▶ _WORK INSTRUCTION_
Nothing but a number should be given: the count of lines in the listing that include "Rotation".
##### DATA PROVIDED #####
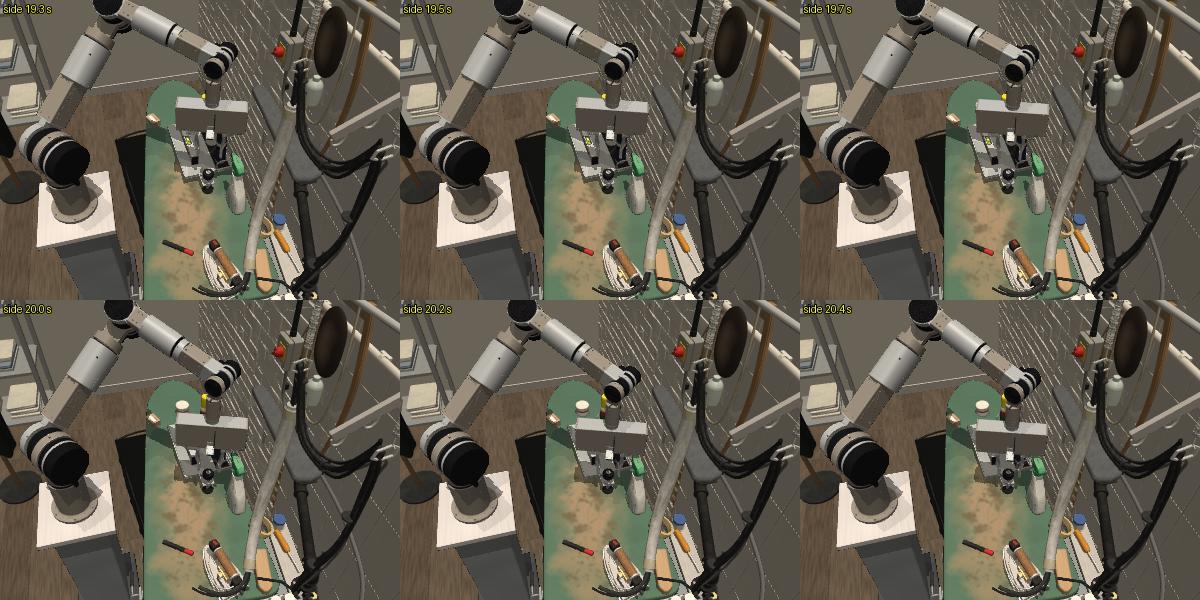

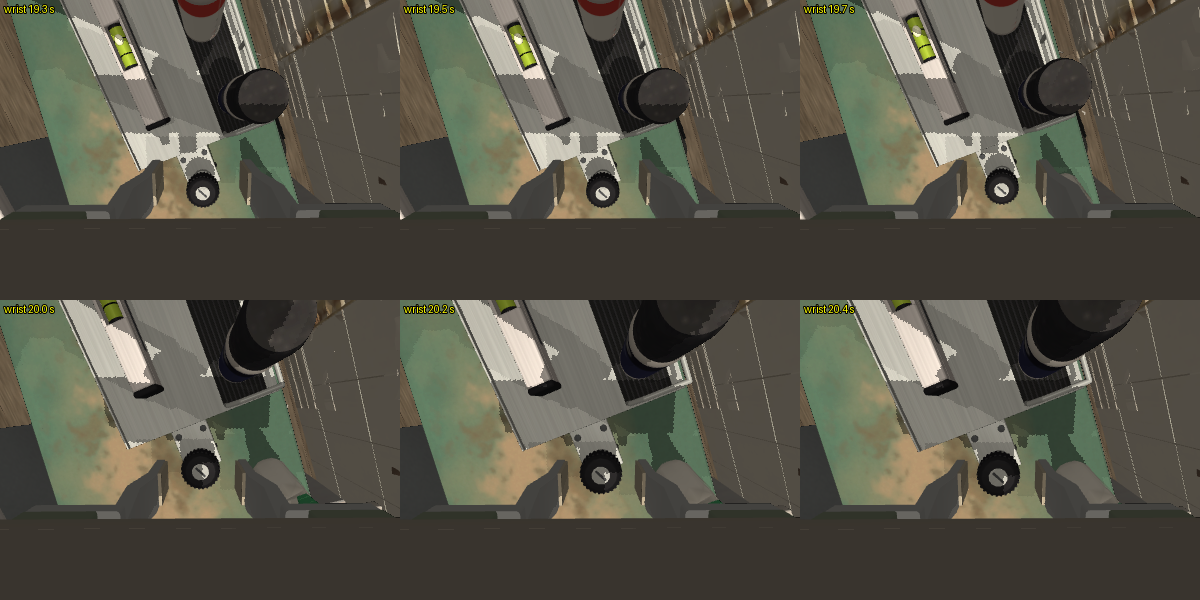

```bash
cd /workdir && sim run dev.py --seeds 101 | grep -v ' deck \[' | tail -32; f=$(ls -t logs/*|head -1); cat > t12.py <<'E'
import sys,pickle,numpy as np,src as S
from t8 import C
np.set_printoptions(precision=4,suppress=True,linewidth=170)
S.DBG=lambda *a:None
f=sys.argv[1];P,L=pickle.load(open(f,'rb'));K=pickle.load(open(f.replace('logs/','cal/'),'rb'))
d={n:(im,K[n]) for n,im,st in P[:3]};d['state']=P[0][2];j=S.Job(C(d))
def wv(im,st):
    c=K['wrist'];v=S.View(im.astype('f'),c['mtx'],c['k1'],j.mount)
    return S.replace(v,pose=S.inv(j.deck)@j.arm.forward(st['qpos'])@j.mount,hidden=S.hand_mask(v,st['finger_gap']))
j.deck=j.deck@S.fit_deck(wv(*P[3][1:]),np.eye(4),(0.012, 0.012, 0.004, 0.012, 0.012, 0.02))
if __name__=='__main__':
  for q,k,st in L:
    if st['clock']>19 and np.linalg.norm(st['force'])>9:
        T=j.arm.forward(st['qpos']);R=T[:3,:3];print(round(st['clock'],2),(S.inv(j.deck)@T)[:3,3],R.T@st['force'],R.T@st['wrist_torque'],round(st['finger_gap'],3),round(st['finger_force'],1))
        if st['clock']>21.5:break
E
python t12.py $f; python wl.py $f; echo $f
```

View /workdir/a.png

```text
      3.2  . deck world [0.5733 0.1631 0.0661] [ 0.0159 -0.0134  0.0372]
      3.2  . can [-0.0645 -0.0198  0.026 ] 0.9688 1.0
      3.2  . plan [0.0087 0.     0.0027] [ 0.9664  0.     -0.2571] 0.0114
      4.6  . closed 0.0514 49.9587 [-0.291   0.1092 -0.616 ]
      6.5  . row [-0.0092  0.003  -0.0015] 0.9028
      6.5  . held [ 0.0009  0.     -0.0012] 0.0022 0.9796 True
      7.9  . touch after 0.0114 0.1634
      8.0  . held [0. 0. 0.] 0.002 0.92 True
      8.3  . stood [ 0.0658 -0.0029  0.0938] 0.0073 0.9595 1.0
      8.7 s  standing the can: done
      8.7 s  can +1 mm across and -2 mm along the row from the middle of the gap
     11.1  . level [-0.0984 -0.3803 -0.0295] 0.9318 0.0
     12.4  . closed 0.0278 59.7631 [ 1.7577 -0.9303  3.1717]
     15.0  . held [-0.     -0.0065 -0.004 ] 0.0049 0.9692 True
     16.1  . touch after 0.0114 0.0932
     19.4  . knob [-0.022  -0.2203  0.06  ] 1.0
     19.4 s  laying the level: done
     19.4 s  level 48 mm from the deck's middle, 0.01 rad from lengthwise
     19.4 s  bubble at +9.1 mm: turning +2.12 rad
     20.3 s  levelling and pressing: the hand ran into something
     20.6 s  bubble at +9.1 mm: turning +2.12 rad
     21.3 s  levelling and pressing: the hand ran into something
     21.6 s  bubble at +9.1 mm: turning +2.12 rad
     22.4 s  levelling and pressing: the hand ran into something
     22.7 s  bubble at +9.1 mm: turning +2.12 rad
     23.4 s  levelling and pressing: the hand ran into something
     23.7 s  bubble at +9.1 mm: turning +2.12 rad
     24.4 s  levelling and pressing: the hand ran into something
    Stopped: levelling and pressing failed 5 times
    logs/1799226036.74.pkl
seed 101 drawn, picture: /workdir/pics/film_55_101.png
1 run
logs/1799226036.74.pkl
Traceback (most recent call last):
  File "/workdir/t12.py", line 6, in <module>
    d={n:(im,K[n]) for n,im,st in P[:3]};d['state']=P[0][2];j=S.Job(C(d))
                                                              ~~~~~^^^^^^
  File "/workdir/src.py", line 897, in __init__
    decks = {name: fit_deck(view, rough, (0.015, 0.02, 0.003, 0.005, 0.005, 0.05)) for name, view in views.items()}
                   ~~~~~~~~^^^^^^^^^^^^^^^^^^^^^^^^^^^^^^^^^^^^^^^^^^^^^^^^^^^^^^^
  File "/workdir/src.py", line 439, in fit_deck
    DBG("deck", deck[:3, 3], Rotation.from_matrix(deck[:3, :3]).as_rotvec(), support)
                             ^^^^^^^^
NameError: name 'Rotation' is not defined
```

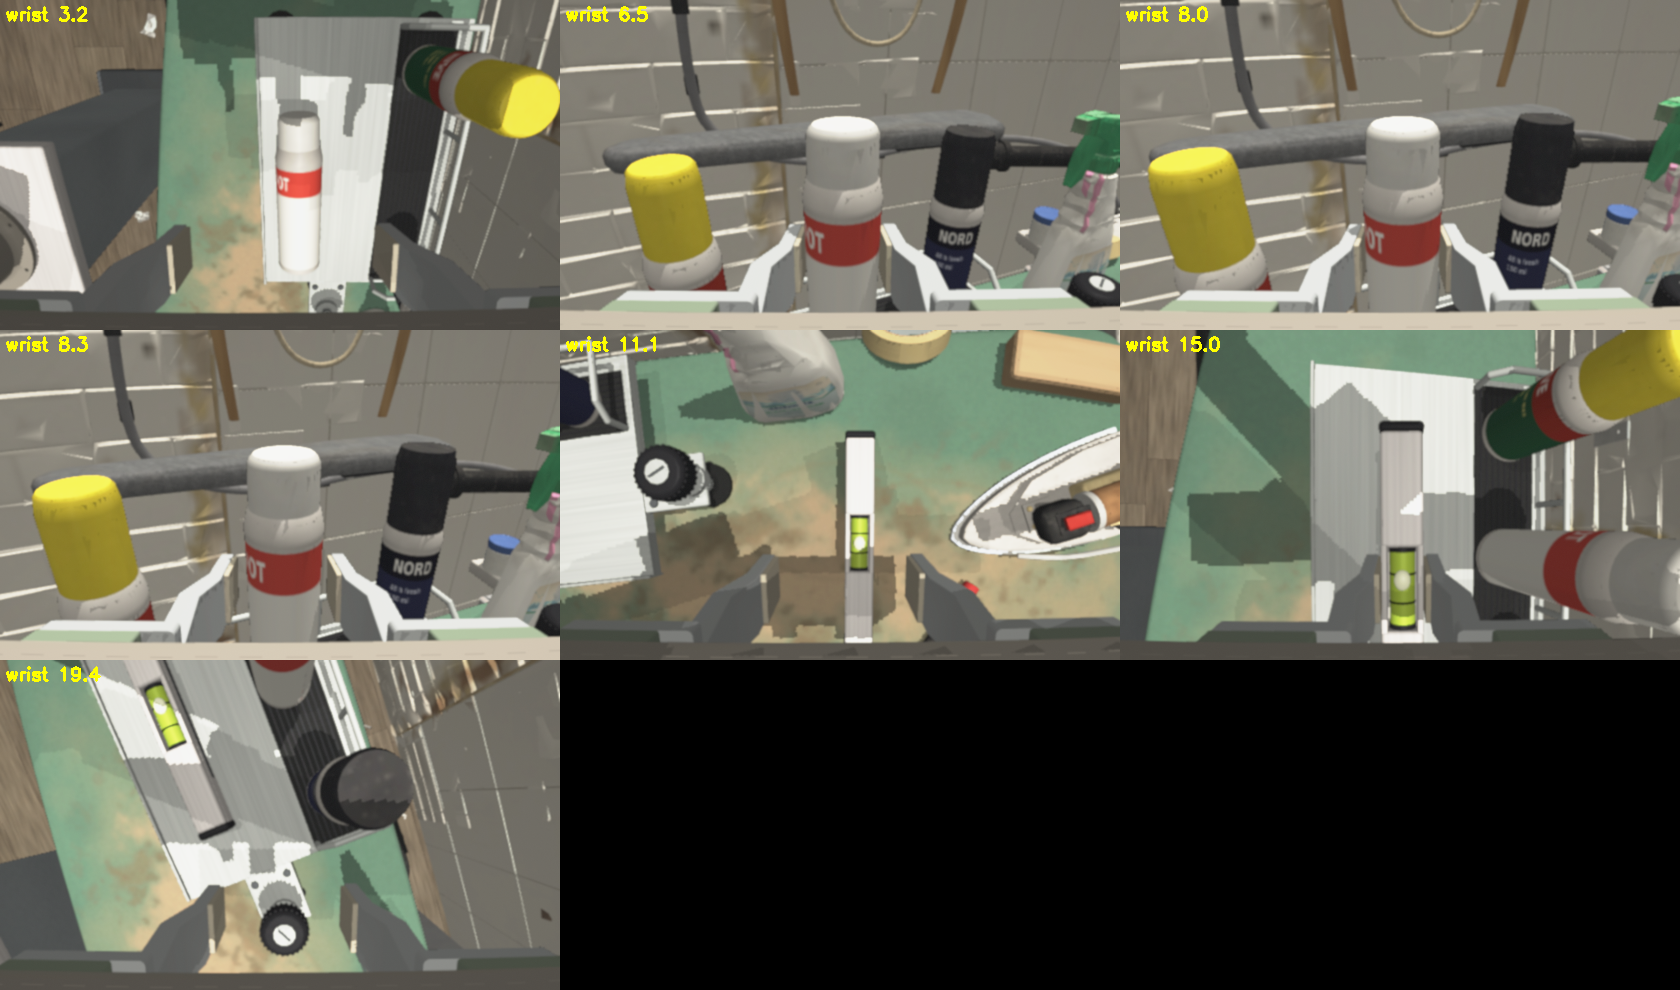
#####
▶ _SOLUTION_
2